Pelatih kepala menerima banyak pembelajaran dengan para senior seperti itu, tetapi tidak mendukung bermain profesional di skuad saat ini. “Kelompok saat ini sangat berbakat. Dan saya ingin semua kemenangan mereka diraih atas dasar penampilan para pemain dari negara bagian. Orang tidak boleh bilang menang karena profesional, ”katanya.
Rajasthan telah menghasilkan bowlers yang diakui oleh penyeleksi nasional dan daftar tugas Doru juga termasuk memproduksi batsmen yang dapat mewakili India.
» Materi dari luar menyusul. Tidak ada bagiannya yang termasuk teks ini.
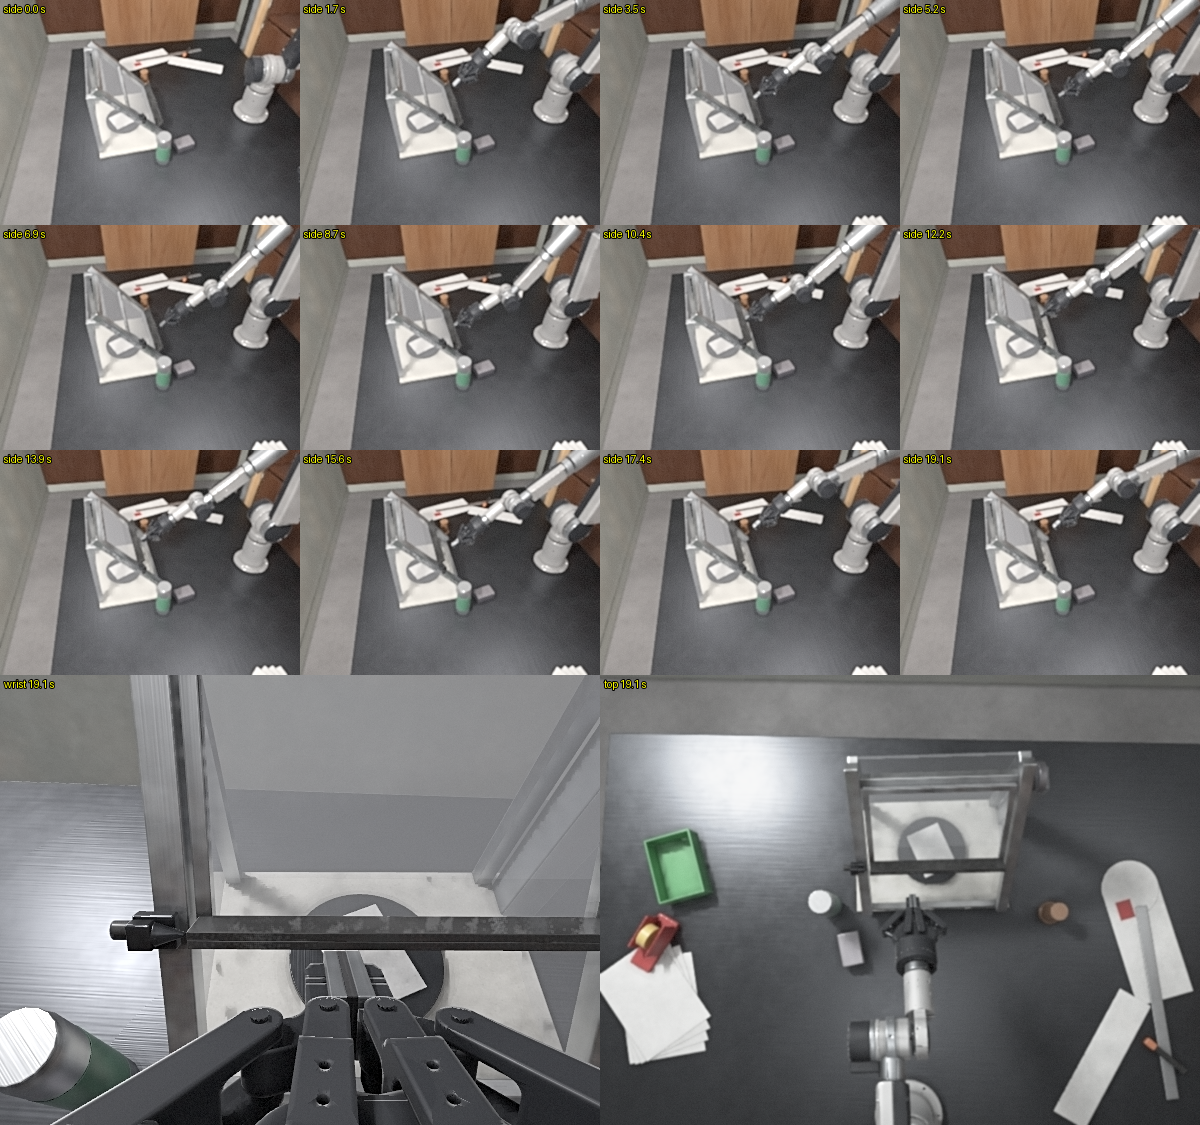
INGIN WAKTU UNTUK MEMBANGUN TIM: Penugasan pertamanya telah tiba dalam waktu yang singkat dan meskipun Doru merasa tim ini siap untuk Syed Mushtaq Ali Trophy mulai dari 10 Januari, dia tidak ingin dirinya dinilai oleh kinerja tim di hanya satu turnamen.
“Performa seorang pelatih harus dievaluasi berdasarkan apa yang telah dia capai dalam lima tahun. Anda perlu memberinya waktu untuk membangun tim dan membuahkan hasil secara konsisten, ”ujarnya. “Saat ini, fokus saya adalah memastikan tim tampil baik di Mushtaq Ali Trophy. Saya berharap saya mendapatkan kontrak beberapa tahun di mana saya memiliki cukup waktu untuk mempersiapkan para pemain menjadi pakaian pemenang, ”tambahnya.
Doru sebelumnya telah melatih Kereta Api selama dua tahun dan yakin pengalaman di sana akan berguna dalam pekerjaan baru juga. “Bekerja dengan tim senior dan U-23 Railways telah memberi saya gagasan yang jelas tentang bagaimana segala sesuatunya bekerja dan bagaimana hal-hal perlu didekati mengingat bahwa setiap pemain berbeda,” kata pelatih kepala.
KAMP DENGAN PEMAIN BINTANG BANTUAN BESAR: Bekerja sama dengan asisten pelatih Dishant Yagnik dan Puneet Yadav membuat pekerjaannya lebih mudah karena ketiga pelatih muda ini menyadari ‘taktik modern’ permainan. “Kami berbagi ikatan yang baik dan mengingat kami sudah saling kenal sejak lama, komunikasi kami juga sangat jelas,” katanya.
Doru merasa merekrut mantan pemain internasional, seperti di masa lalu, untuk melakukan kamp akan sangat menguntungkan tim. “Ada keterlibatan Greg Chappell dan kami juga melihat Gary Kirsten datang ke sini untuk berkemah. Mengundang nama-nama besar membantu semua orang. Tidak hanya para pemain, tapi juga para pelatih bisa belajar banyak, ”tambah Doru.